Malheureusement, ils n’ont rien compris, la centralité et l’urbanité ne se décrètent pas. Pour que cette politique fonctionne, il faudrait que les universités soient localisées dans des quartiers qui offrent déjà certains éléments de centralité, ce qui sous-entend leur nécessaire relocalisation. Cette politique a un coût, mais serait gagnante à long terme.

Proposition de réorganisation

Dans ce cadre, nous proposons le regroupement des universités de Villetaneuse et de Saint-Denis en un seul campus dans le centre historique de Saint-Denis qui, rénové, sécurisé et avec une fonction touristique renforcée, pourrait devenir le pôle de centralité périphérique majeur qu’il aurait toujours dû être si l’Etat et les élites locales avaient été plus intelligentes dans leur politique d’aménagement du territoire.

En Seine-et-Marne, l’université de Marne la Vallée doit se redéployer vers le quartier du Mont d’Est à Noisy-le-Grand. Pourquoi ne pas imaginer une transformation du «ghetto» qu’est le Palacio d’Abraxas construit par l’architecte catalan Ricardo Bofill en bâtiment universitaire, ce qui le mettrait mieux en valeur? Dans le Val d’Oise, l’université pourrait déménager entièrement dans le centre de la commune de Cergy pour constituer un pôle d’excellence avec l’Essec, l’ENSEA et l’EISTI.

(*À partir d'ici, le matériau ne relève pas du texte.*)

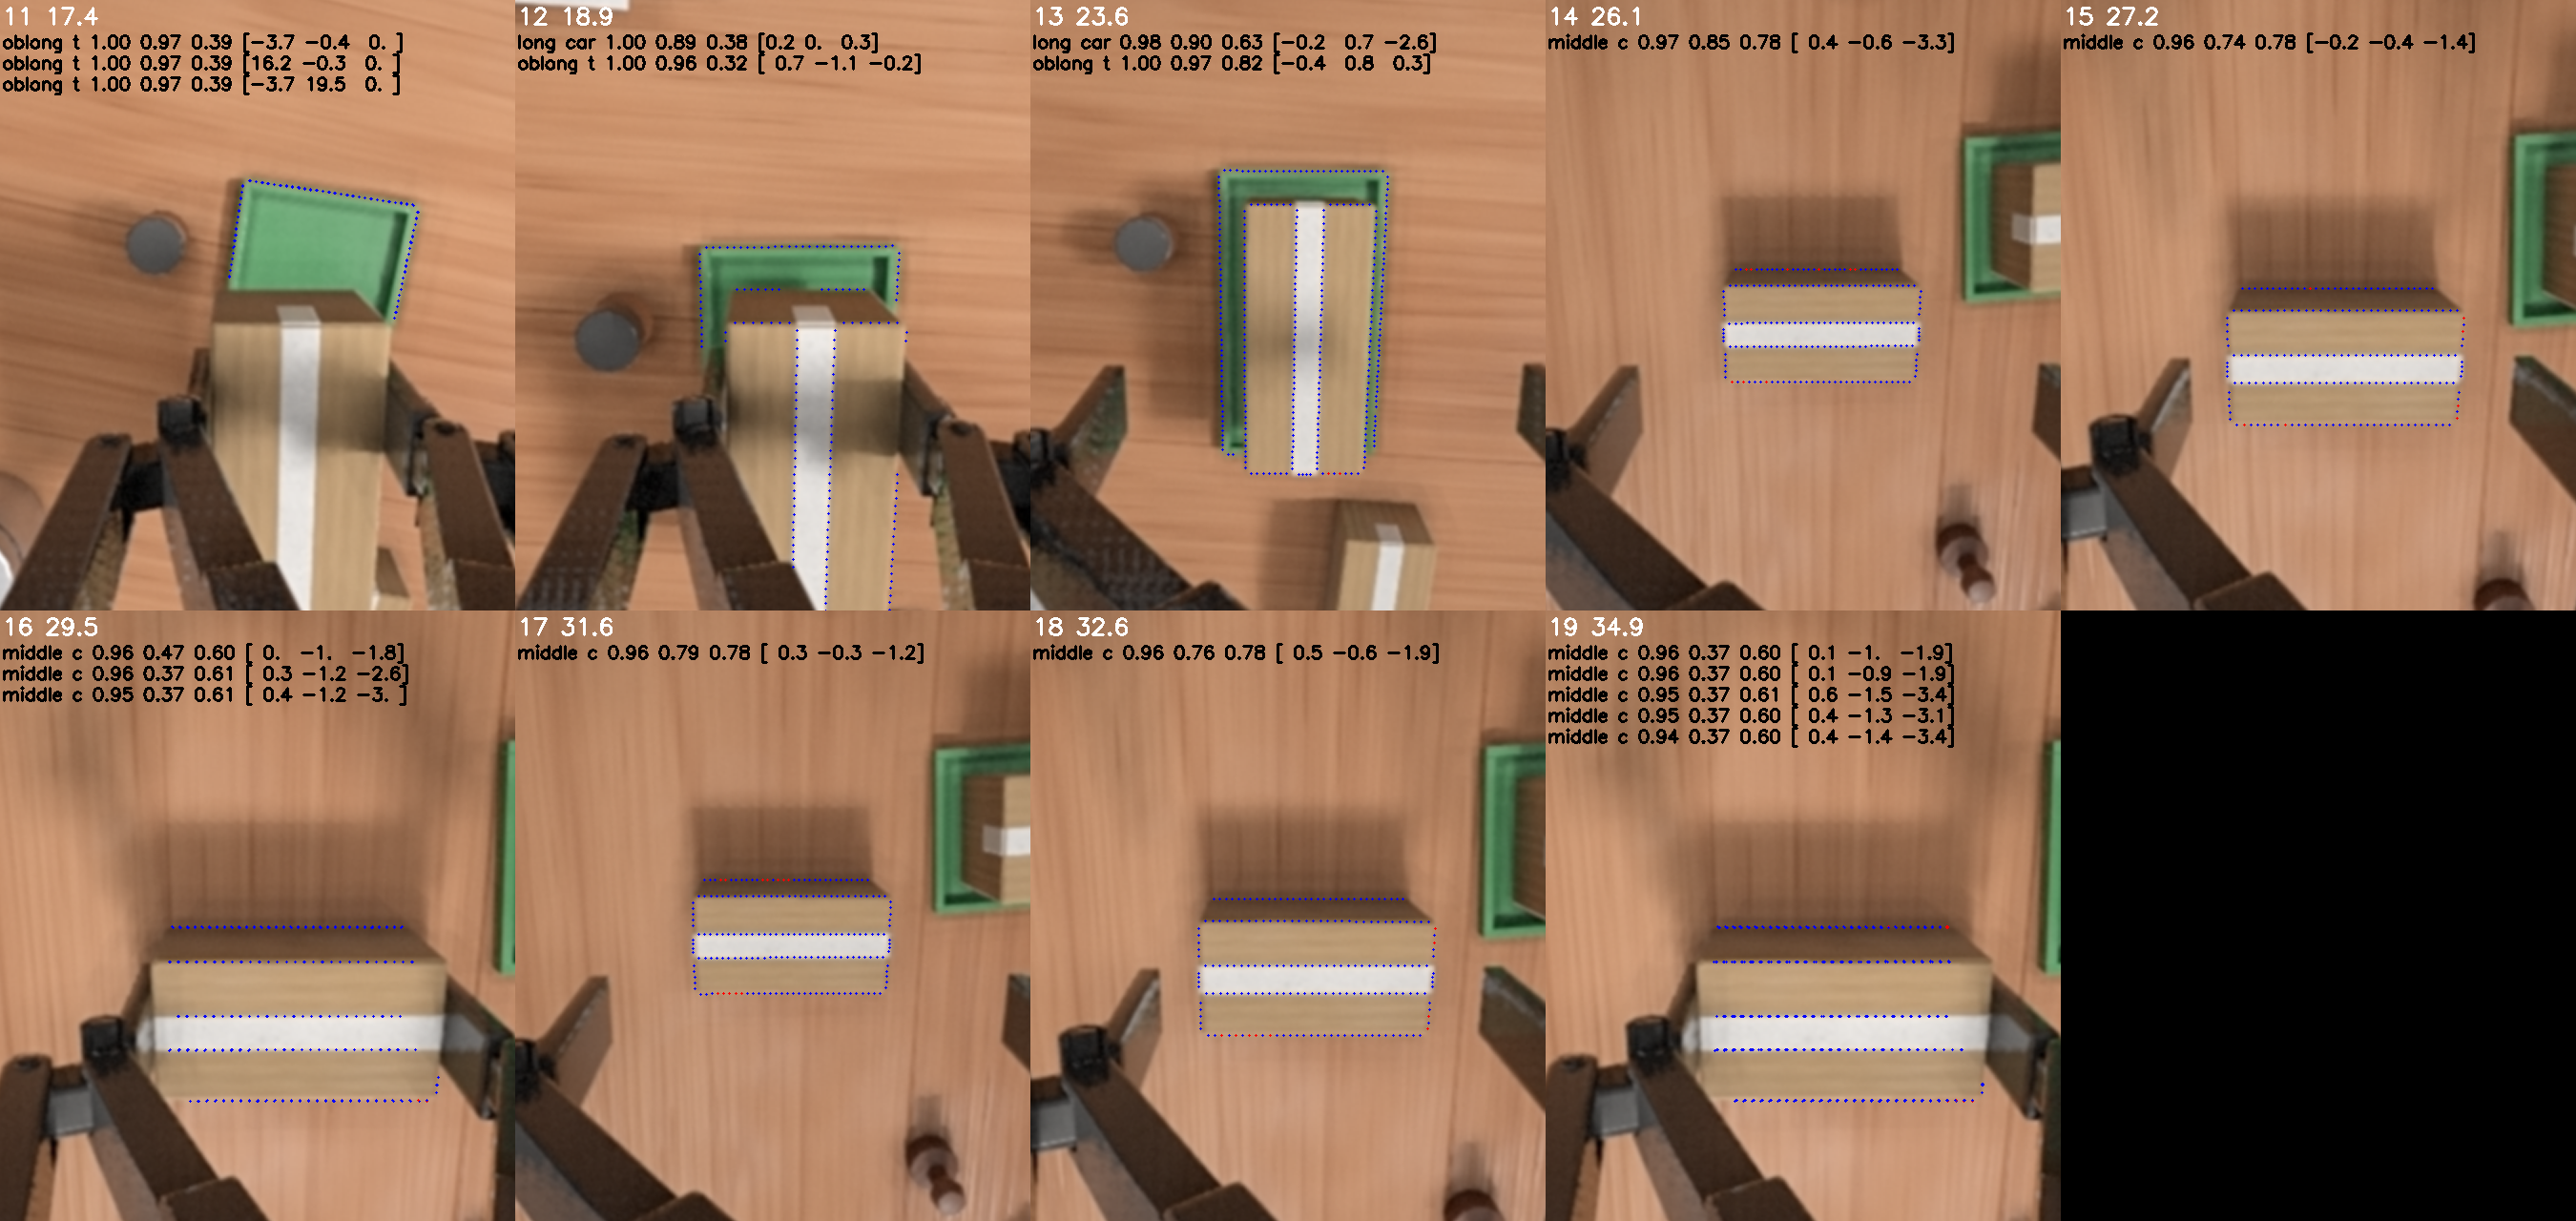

Dans les Hauts-de-Seine, Paris X doit être rapprochée de la Défense, ce qui permettrait de rapprocher deux mondes qui s’ignorent totalement, essentiellement pour des raisons politiques, et d’animer le quartier d’affaires, en diversifiant son public. En Essonne, il serait plus pertinent d’implanter les nouveaux équipements d’enseignement supérieur à Massy, qui dispose de place à proximité de la gare TGV dans le quartier Atlantis en cours de construction, que de développer des transports coûteux pour desservir le plateau de Saclay, où ne se développera jamais un pôle de centralité.

La politique de relocalisation des universités franciliennes proposée s’inscrirait dans un projet plus global de constitution de vraies centralités périphériques plurifonctionnelles dans la métropole parisienne, avec une réflexion sur les autres éléments à mettre en place à proximité pour créer de l’urbanité, processus qui prend du temps. C’est seulement à ce prix que nous arriverons à rendre la banlieue et ses universités plus attractives.